Characteristics and Advantages
Hydrogenated bisphenol A phthalic anhydride resin is a polymer with bisphenol A as its basic structural unit. The carbon-carbon double bonds in its molecular structure confer unique physical and chemical properties. First, it exhibits a high heat deflection temperature, maintaining dimensional stability even at elevated temperatures. Second, the presence of carbon-carbon double bonds enhances its chemical resistance and oxidation resistance, enabling it to withstand corrosion by various chemicals. Additionally, the resin boasts excellent electrical insulation properties and flame retardancy, making it ideal for manufacturing electrical and electronic components.
Application Fields
In electronics, the resin is widely used to produce circuit boards, connectors, and casings, which require high strength, low dielectric constants, and minimal dielectric losses to ensure device performance and reliability. In the automotive industry, it is employed in parts such as bumpers, dashboards, and door panels, demanding superior mechanical properties, impact resistance, and wear resistance.
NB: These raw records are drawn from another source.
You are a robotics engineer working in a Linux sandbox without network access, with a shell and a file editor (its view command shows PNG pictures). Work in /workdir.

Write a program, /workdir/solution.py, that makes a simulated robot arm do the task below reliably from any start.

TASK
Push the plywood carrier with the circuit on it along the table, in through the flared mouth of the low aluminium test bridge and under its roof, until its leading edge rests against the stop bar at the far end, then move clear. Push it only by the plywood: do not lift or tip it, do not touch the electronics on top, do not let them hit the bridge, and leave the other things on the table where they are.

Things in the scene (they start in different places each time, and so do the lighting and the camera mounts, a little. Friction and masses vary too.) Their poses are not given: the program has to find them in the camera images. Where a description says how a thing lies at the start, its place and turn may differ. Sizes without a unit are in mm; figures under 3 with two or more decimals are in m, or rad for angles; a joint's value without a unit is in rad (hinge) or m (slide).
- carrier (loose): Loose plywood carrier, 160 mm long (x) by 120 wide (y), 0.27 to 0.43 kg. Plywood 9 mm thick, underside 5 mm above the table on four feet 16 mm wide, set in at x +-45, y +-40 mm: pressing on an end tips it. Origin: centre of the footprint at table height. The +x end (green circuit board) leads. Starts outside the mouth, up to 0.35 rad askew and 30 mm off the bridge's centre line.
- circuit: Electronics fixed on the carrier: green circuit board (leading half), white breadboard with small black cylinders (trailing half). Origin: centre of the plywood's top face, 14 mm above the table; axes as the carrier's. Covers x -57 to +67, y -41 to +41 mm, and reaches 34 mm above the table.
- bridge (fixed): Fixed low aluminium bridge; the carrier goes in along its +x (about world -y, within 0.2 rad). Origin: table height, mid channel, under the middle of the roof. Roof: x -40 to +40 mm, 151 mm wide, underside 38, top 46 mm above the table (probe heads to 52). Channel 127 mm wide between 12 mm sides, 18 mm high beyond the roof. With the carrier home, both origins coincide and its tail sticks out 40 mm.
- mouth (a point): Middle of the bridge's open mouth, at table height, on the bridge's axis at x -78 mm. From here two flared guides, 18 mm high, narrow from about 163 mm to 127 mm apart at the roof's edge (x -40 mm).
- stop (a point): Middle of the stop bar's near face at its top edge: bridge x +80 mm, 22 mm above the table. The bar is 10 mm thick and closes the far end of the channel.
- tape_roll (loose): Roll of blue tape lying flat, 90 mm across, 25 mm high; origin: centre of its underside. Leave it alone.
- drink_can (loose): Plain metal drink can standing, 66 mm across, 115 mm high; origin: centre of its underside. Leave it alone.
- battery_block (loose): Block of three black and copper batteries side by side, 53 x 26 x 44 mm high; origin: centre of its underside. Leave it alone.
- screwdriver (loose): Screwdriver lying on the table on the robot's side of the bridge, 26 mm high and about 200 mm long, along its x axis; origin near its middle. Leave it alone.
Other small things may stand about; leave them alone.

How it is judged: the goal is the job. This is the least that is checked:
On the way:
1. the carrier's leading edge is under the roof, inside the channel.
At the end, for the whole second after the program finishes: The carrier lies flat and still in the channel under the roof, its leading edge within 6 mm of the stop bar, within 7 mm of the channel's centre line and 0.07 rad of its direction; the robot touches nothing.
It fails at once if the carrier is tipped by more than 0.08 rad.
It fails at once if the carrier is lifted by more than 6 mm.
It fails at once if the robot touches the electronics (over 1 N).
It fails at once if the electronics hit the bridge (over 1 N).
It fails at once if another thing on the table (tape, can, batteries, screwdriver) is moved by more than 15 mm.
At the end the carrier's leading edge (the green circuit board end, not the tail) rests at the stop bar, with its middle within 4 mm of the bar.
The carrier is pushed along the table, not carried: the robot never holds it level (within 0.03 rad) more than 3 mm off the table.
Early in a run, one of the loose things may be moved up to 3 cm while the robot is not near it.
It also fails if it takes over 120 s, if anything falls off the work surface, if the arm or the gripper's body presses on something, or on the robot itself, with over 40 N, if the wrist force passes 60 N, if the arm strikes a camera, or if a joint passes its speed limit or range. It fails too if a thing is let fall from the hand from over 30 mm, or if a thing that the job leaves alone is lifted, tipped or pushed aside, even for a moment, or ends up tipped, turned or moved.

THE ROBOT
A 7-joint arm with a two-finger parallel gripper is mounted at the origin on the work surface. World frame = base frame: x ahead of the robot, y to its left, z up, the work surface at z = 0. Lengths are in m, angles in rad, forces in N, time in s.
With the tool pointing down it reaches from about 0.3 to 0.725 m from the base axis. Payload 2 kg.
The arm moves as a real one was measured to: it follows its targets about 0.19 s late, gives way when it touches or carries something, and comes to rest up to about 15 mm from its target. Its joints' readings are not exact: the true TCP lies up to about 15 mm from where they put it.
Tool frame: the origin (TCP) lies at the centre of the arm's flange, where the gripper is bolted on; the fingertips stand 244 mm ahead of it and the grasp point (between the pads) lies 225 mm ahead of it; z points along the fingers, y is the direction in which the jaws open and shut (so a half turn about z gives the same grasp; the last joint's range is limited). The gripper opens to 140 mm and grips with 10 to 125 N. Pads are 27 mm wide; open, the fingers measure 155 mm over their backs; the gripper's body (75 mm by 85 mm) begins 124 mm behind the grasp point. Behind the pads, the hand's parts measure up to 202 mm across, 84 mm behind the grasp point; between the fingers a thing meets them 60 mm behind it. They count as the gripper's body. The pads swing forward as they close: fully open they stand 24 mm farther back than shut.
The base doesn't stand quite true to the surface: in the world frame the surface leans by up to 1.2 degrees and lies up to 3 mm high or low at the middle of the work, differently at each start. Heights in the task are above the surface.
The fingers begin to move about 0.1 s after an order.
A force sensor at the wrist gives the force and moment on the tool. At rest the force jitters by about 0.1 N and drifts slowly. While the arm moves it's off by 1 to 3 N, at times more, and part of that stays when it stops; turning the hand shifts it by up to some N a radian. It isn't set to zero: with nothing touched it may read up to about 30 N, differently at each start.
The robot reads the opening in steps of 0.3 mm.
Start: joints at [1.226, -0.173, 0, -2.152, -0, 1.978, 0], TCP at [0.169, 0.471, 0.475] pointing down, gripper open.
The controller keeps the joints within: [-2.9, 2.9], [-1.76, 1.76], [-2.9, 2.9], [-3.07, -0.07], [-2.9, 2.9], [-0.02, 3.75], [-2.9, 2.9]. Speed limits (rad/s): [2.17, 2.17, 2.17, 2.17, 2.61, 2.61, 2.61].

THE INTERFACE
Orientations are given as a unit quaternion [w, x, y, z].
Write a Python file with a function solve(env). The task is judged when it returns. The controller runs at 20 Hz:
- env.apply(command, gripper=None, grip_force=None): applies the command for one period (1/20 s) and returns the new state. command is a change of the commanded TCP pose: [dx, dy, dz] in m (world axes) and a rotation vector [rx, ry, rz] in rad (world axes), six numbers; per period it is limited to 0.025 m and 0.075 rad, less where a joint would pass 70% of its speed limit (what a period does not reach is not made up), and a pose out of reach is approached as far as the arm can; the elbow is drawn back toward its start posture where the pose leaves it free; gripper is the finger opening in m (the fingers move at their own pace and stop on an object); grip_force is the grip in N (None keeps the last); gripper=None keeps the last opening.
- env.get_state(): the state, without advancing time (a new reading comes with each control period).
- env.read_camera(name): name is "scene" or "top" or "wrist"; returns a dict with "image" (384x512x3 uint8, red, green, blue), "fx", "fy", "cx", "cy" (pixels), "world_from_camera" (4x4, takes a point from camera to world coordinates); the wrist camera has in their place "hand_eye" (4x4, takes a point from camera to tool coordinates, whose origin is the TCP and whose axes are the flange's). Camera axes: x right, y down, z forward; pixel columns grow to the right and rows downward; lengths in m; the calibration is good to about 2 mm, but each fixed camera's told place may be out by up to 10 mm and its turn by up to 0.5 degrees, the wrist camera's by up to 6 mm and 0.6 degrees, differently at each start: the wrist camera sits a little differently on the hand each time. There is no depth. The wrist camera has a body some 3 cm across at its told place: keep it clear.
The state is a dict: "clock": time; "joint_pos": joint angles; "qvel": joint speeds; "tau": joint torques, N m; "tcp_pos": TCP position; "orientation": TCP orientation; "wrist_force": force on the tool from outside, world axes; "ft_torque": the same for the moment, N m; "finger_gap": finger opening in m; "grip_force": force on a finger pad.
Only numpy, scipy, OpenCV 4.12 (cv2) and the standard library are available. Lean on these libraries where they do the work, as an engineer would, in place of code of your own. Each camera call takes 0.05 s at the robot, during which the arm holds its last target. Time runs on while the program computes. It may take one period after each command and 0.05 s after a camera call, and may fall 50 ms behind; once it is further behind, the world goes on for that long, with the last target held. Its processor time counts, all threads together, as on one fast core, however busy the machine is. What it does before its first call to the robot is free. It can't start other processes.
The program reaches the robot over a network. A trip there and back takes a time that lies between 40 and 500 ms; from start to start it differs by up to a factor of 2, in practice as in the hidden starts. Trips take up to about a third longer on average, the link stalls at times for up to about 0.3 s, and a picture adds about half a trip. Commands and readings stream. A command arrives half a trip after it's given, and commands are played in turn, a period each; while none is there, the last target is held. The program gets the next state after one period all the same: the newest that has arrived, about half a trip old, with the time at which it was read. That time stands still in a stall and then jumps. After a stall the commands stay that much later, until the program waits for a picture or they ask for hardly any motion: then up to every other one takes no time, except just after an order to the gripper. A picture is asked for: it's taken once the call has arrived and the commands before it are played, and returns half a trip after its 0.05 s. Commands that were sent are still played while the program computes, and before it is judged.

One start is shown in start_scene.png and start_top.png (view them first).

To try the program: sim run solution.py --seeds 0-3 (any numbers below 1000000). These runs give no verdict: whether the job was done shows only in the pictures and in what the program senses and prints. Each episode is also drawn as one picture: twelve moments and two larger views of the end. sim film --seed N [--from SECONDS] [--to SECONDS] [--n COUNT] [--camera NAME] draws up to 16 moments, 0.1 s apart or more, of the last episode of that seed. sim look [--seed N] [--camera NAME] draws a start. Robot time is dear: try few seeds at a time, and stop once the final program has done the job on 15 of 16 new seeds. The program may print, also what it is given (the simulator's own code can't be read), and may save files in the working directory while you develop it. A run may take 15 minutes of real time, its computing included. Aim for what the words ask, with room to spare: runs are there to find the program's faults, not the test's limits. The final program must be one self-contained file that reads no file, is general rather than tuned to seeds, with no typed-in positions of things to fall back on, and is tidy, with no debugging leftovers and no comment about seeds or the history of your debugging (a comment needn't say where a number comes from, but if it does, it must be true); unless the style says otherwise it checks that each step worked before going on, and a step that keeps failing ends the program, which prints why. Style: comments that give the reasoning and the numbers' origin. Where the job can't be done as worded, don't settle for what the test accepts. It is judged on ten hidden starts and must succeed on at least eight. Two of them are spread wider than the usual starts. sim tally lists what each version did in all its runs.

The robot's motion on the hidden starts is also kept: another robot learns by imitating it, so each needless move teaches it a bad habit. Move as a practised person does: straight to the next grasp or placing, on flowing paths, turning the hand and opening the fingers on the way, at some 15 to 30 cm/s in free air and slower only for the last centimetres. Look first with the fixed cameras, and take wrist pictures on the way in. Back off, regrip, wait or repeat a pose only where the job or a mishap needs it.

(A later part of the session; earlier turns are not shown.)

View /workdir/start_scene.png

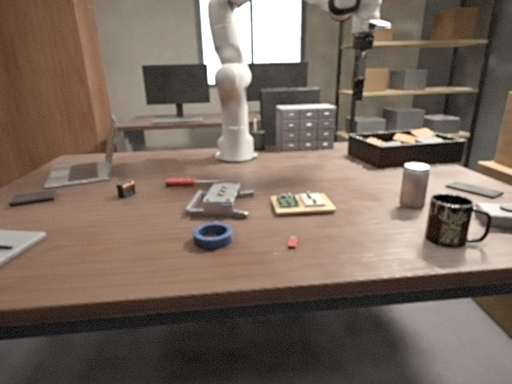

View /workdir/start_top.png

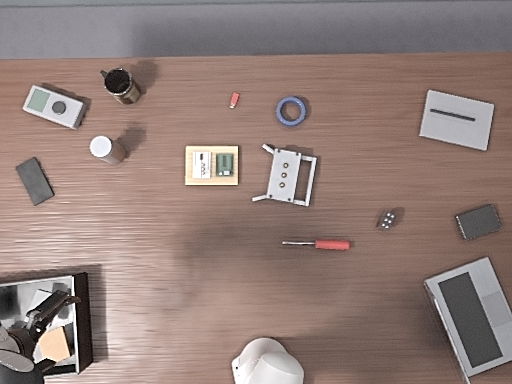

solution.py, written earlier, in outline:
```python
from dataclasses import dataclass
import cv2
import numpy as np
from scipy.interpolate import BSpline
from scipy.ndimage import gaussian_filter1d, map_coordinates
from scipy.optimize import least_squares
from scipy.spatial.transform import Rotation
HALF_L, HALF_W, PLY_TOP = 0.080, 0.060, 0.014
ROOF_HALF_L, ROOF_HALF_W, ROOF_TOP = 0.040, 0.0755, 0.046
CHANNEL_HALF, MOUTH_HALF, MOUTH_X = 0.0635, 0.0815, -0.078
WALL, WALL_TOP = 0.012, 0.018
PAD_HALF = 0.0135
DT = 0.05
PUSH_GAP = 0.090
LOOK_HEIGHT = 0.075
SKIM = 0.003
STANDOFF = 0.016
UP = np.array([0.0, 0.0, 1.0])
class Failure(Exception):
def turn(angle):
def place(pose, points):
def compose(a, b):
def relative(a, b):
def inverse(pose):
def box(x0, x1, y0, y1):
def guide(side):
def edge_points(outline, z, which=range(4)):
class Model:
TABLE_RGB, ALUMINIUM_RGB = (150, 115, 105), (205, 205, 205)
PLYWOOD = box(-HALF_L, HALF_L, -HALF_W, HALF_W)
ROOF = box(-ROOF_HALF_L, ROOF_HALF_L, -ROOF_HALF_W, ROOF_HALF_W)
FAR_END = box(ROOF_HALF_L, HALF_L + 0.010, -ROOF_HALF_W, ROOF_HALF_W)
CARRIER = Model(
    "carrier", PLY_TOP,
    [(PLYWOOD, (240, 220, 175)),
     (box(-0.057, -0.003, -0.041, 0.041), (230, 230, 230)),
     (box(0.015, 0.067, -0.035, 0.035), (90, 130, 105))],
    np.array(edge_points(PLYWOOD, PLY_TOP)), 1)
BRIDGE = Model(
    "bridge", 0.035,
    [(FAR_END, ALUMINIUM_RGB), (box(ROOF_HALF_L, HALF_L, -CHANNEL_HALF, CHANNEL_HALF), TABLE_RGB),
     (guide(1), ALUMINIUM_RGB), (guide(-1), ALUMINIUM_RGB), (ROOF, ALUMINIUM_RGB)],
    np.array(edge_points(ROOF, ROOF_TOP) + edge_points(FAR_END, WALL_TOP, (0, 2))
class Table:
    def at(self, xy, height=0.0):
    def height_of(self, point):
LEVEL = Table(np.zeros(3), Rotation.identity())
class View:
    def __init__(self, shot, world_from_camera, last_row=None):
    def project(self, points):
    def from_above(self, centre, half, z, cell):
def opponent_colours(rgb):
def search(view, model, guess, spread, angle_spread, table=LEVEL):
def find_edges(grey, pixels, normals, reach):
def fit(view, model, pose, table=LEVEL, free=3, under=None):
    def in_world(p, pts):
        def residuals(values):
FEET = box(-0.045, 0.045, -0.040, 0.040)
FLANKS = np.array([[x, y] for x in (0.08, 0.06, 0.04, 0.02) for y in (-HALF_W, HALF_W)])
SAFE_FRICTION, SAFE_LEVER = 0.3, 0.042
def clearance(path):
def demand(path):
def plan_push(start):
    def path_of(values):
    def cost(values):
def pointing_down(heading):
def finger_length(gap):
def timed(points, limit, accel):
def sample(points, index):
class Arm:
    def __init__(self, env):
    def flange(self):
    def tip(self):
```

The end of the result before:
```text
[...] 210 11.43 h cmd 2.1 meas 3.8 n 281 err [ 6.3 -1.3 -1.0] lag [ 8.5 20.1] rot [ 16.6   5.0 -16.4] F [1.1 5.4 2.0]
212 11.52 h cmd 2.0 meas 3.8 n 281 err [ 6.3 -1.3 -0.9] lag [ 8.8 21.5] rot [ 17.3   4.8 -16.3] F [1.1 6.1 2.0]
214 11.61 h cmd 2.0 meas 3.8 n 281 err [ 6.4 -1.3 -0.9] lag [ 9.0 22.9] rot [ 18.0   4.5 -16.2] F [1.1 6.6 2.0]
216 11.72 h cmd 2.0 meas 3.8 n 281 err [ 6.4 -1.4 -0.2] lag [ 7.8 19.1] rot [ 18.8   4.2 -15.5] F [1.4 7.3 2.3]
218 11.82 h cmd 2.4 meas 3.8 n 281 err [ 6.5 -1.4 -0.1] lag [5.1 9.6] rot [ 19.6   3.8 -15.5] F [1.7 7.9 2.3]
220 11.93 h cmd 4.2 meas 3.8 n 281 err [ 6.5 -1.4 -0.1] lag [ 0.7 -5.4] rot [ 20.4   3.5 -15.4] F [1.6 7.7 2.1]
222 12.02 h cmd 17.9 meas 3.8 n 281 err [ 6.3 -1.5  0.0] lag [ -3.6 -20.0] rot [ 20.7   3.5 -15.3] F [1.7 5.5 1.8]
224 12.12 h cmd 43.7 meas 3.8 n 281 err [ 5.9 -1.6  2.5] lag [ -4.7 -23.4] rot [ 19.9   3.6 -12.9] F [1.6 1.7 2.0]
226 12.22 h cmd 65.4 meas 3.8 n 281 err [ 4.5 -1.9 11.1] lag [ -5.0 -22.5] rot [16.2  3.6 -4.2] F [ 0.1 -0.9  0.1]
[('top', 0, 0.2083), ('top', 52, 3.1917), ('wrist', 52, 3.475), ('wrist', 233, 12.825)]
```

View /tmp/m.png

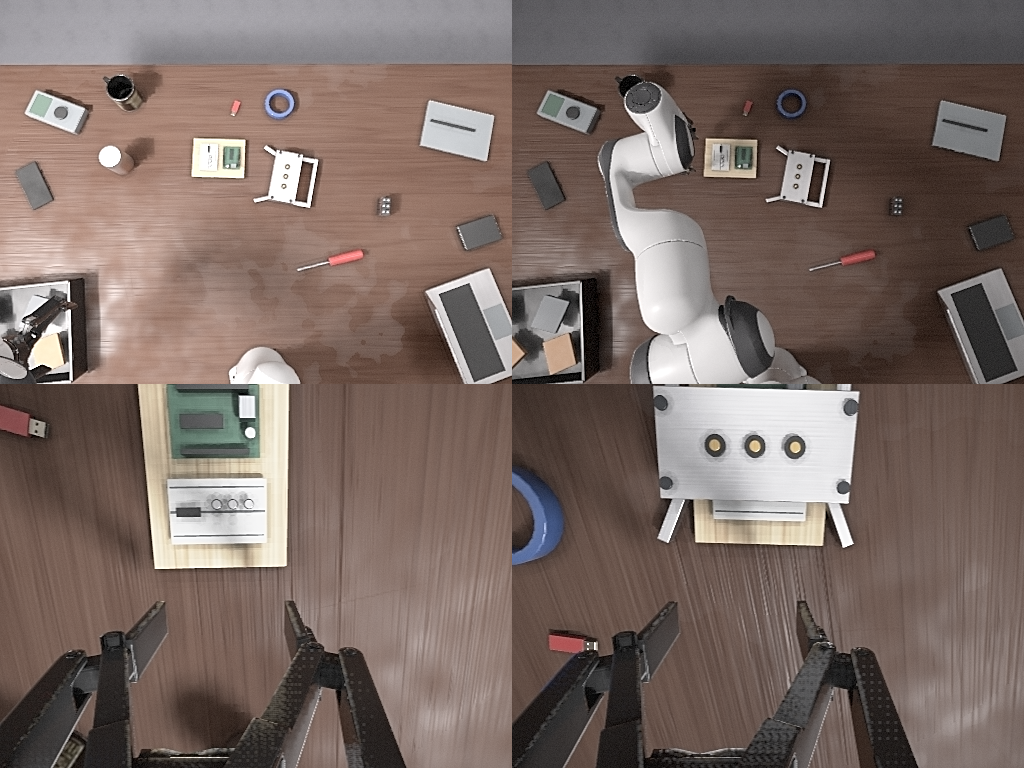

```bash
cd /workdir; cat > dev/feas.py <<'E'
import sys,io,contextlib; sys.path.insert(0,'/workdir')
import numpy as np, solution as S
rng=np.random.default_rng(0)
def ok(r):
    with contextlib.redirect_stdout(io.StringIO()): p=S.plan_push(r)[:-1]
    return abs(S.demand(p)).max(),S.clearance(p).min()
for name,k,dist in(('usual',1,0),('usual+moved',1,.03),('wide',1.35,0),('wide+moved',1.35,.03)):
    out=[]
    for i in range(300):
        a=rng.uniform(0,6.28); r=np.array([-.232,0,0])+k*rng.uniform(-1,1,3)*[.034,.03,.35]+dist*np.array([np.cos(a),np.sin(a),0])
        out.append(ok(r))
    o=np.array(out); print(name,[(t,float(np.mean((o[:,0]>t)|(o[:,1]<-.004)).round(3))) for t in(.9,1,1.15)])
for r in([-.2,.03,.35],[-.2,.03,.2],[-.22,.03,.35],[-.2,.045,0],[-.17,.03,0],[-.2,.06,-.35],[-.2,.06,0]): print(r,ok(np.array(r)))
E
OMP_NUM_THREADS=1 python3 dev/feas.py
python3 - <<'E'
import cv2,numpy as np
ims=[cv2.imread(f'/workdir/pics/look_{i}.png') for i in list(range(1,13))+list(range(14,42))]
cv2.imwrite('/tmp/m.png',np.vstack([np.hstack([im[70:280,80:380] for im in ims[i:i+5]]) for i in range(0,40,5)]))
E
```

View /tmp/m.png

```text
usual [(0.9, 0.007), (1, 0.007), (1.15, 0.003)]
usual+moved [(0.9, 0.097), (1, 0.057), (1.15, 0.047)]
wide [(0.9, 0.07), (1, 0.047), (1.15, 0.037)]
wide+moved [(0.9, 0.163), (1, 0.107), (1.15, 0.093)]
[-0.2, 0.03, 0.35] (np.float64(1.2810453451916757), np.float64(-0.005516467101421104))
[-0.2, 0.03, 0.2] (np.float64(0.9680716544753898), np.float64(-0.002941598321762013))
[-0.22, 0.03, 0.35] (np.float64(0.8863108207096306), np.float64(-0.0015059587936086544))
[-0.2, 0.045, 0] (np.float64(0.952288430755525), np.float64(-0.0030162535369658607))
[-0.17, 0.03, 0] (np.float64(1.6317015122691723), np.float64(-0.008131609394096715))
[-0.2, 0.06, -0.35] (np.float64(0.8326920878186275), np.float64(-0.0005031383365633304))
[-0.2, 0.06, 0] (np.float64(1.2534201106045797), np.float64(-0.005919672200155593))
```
In construction, resin-based sheets, pipes, and profiles reinforce and decorate structures like roofs, walls, and window frames, offering aesthetic appeal and durability. In medical devices, the resin is used for surgical instruments and artificial joints, necessitating high safety and biocompatibility.
Challenges and Future Prospects
Despite its advantages, hydrogenated bisphenol A phthalic anhydride resin faces challenges. For instance, its high processing temperature complicates manufacturing, and its relatively high cost limits widespread adoption. Researchers are exploring solutions, such as improving production processes, developing new copolymers or blends, and reducing costs.
Looking ahead, advancements in technology and environmental standards will expand the resin’s applications. Nanotechnology could further enhance mechanical and thermal properties, while more economical synthesis routes are a key research focus.
As a high-performance thermosetting plastic matrix, hydrogenated bisphenol A phthalic anhydride resin leverages its exceptional mechanical strength, heat resistance, and chemical stability to deliver broad application potential. While challenges remain, ongoing technological innovations promise a promising future for this material.